It’s been about three months since I officially kicked into “maintenance” mode instead of “weight loss” mode. Frankly, I find this stage tougher than the weight loss stage. When you’re losing, there’s the motivation of seeing the number falling to keep you in check at the table. Once you’re “there,” you have to get comfortable with a certain amount of up and down.
Plus, it’s a tricky balance to find the right number of calories. LoseIt.com bumped me up from around 1600 a day to over 1800 a day overnight. I knew better than to use them all, so I adjusted my budget by 100, but I started gaining again. Not until I removed virtually all the extra calories did I settle in.
I’ve watched the progression of weight loss and subsequent weight gain among those close to me too many times.
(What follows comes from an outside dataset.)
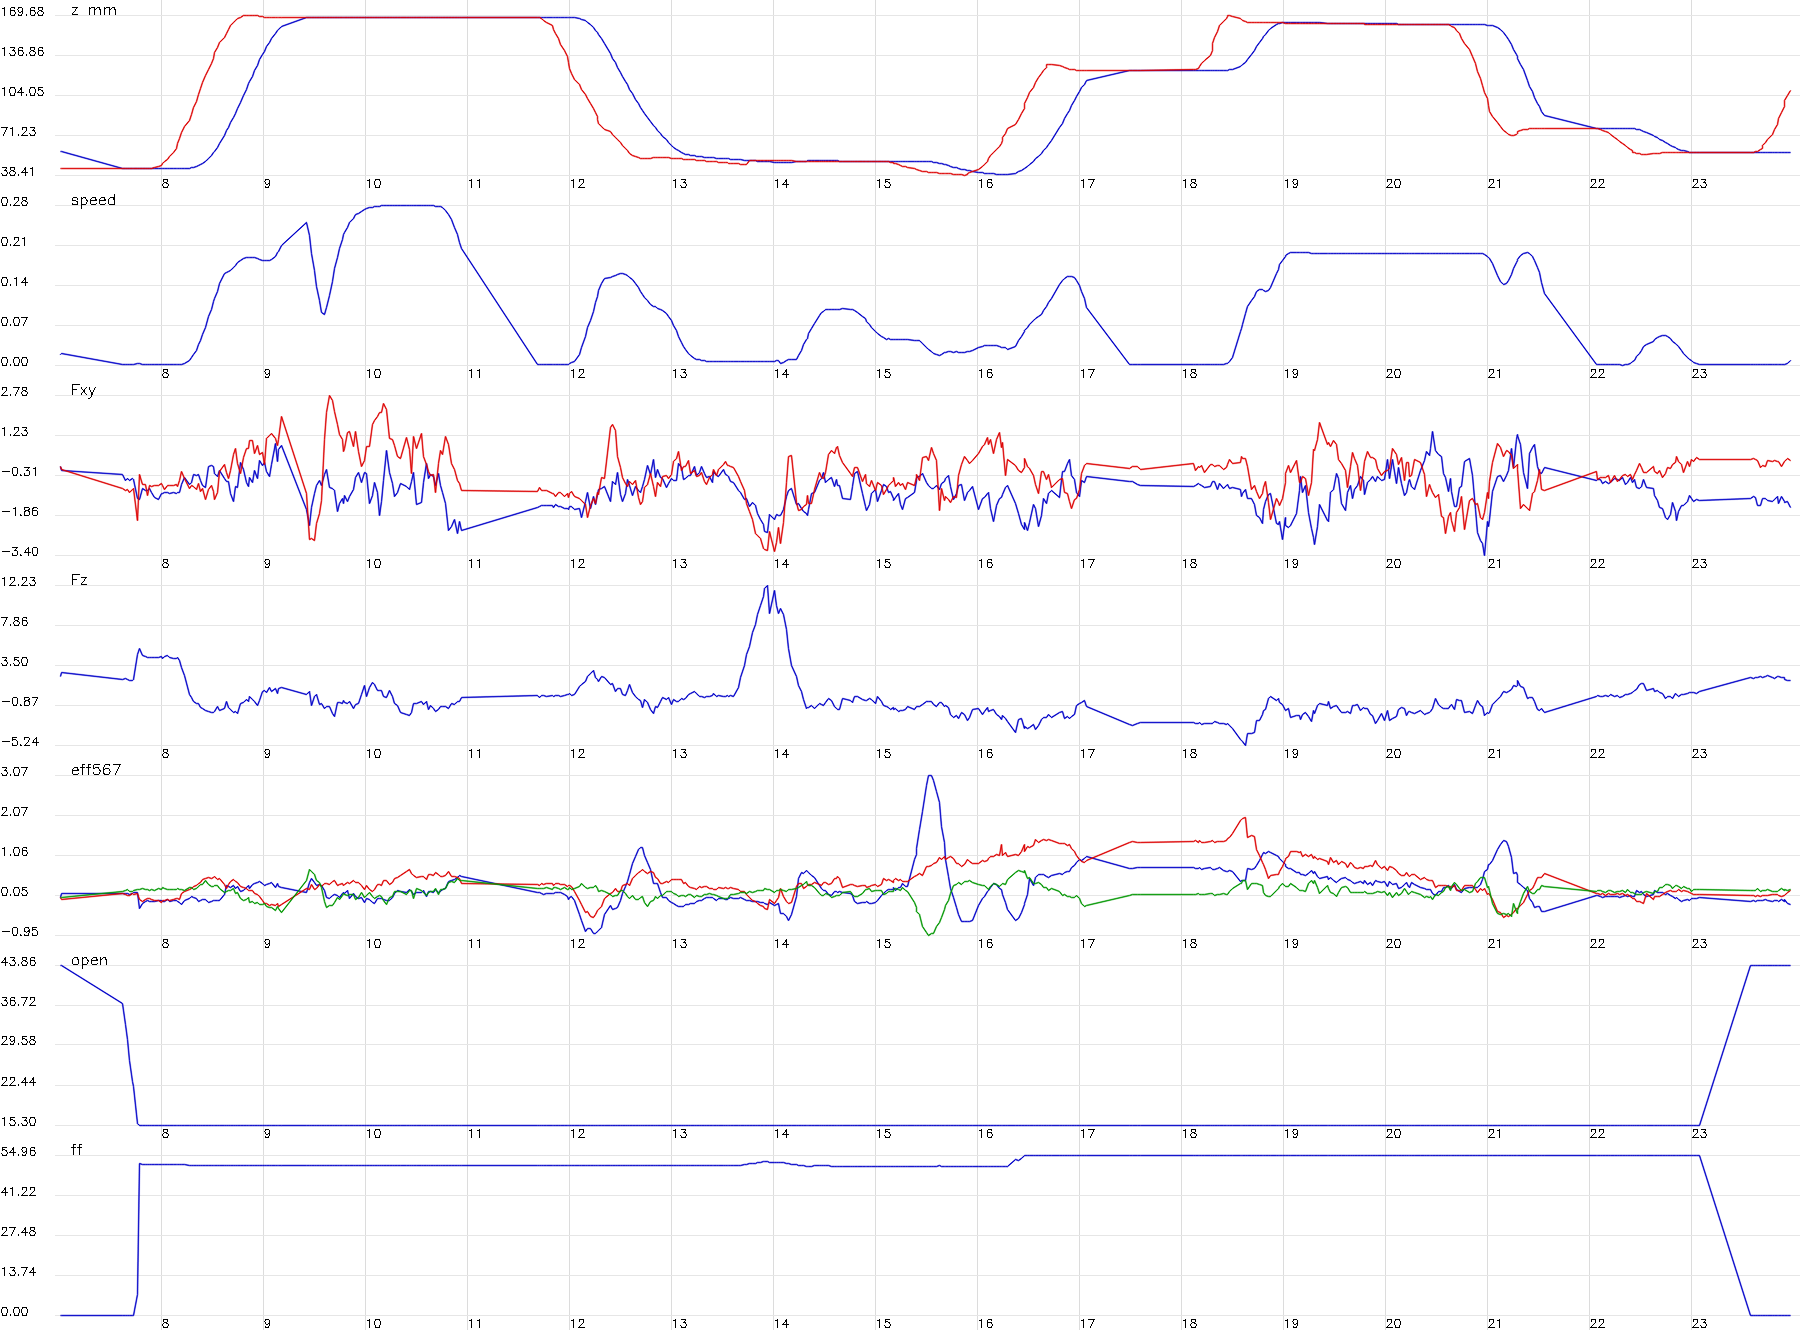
Having invested in a new wardrobe now, that has to be my motivation–my own miserliness. That and simply being healthy, of course. My conviction about holistic living–integrating faith and respect for the way we’re created into every daily choice, from family planning to purchasing choices–presupposes good eating choices.
I started this process last fall in the knowledge that I’m just over a year away from age 40, at which point weight is likely to get a lot harder to manage. There have been many times in the past nine months when I have huffed and puffed my way through diaper changes and forcing unwilling children up the stairs, leaning them back to wash their hair, running up and down the stairs to get the baby up from nap…it seems like I’m constantly running around. Why on earth didn’t that translate into more calorie burn? I wondered.
But on the flip side, there were those days when I overdid it and still lost weight.
I realized, eventually, that my body is indeed burning more calories than it’s given credit for; my metabolism is more active than someone without four young kids would be. Otherwise I would have had to work a lot harder at losing weight. Because honestly, it really wasn’t that hard. My age and caring for multiple young kids in a three-level house worked in my favor. Every day now I think about my metabolism when I’m wrestling munchkins and running up and down stairs. (It helps my attitude, let me tell you!)
But I’m also very aware of the coming days. As my metabolism starts to slow from that around-age-forty transition, I’m also going to be doing less running after kids, because they’ll be getting older, more self-sufficient. I’m going to lose that crutch just when it would be most useful.
Fortunately, everything happens incrementally. I guess it’ll be good for me in another way: I’ll be forced to continue adjusting my habits and expectations all the way into my twilight years. Mental and spiritual flexibility is a good thing.